Сейчас она понимала, что за эту таинственную свирепость и любила его так сильно. За его отличие ото всех, кого она знала. Потом она любила его еще сильнее за мягкость, ребячество, уязвимость, которые постепенно, шаг за шагом, открывала в нем.

Однажды тихим теплым вечером, слишком хорошим, чтобы тратить его на кино, они спустились на пляж.

— Здесь гораздо спокойнее, — мирно заметила она.

Перед этим они беззлобно пререкались по поводу ее слуха — полной неспособности воспроизвести мелодию. Пока она вела его вниз между скал, он все удивлялся:

— Невероятно, чтобы женщина с таким чувством ритма, так хорошо танцующая, любящая музыку…

— Но не такую как ты, — поддразнила она.

— …Хотя и не такую как я, увлекающаяся поэзией, не могла отличить одну ноту от другой.

— Не могу, — весело подтвердила она. — Что правда, то правда.

— Спой мне «Боже, храни королеву», — велел он.

— Не могу.

— Можешь. Я тебе помогу.

— Не стоит, — улыбнулась она. — Честно, я не смогу.

— Но это же смешно!

Каким далеким кажется теперь тот вечер, а было-то это всего год с небольшим назад! Они созерцали мелькавшие на воде блики — блуждающие, таинственные, никак, казалось, не связанные со степенно светившей луной.

— Смешно! — повторил он, сел на песок и принялся сначала рассеянно, а затем деловито собирать осколки разбитой бутылки из-под пепси-колы и складывать их в кучку.

— Я помогу, — сказала она и подкинула ему пару осколков.

— Ну нет! — поспешно и совершенно серьезно возразил он. — Этим я всегда занимался сам. Обычно я прибирался в конце пляжа, — он взглянул на Большой камень, — иногда и там тоже, пока ты играла в другом конце. А однажды я наводил порядок на дороге. Ее залили гудроном и засыпали щебенкой, а я пытался собрать отлетевшие осколки. Но закончить я не успел — мать отвела меня домой и отшлепала за то, что я вывозился в гудроне. Я горько расплакался, но не потому, что мне было больно, а потому, что понял внезапно безнадежность своих усилий.

Он напевал что-то про себя, пока не собрал все осколки, потом закурил. Обычно она обижалась, когда он не предлагал сигарету и ей, но не сейчас. Сейчас Ян был самим собой — маленьким мальчиком, жившим, как и она, в своем собственном мирке. В нем появились какая-то простота и спокойствие.

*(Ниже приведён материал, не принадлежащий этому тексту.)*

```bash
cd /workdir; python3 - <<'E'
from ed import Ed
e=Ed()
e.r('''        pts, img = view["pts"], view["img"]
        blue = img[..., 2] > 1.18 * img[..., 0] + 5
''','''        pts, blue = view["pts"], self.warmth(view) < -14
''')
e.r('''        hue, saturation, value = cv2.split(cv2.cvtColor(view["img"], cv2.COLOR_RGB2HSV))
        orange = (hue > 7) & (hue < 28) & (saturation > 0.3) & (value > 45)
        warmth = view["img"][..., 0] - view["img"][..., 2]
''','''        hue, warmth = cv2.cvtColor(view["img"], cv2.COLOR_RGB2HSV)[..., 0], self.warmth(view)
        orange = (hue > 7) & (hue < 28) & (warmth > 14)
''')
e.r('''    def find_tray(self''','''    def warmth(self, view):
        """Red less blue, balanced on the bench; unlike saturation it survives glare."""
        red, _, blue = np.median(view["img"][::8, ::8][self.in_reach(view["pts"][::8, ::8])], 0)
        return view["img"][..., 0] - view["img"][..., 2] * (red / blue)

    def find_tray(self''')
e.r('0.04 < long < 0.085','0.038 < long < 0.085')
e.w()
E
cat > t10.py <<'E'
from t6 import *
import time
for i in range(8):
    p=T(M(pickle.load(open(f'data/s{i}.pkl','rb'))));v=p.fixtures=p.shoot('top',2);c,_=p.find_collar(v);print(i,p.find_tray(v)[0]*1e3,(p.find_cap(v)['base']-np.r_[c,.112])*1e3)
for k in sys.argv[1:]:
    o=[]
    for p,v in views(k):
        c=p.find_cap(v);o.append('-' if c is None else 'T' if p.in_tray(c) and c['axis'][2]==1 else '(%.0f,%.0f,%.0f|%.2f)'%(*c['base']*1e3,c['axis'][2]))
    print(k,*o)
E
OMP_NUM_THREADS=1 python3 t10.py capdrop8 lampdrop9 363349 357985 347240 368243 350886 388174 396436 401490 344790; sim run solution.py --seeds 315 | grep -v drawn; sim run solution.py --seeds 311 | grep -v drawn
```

— Странно, — прошептал он, глядя в воду. — В детстве часто имеешь свои представления о том, как должны обстоять дела, и когда они складываются не так, считаешь это катастрофой. Скажем, торт на день рождения должен быть с розовым кремом, если же нет — праздник испорчен. Но есть и другие представления, которые берутся как бы ниоткуда, кажутся частью схемы всей жизни, а не только данного случая. Я думал, что этот отрезок пляжа должен, просто обязан быть опрятен. Если же нет, случится что-то неприятное. Поэтому я и стремился навести здесь порядок…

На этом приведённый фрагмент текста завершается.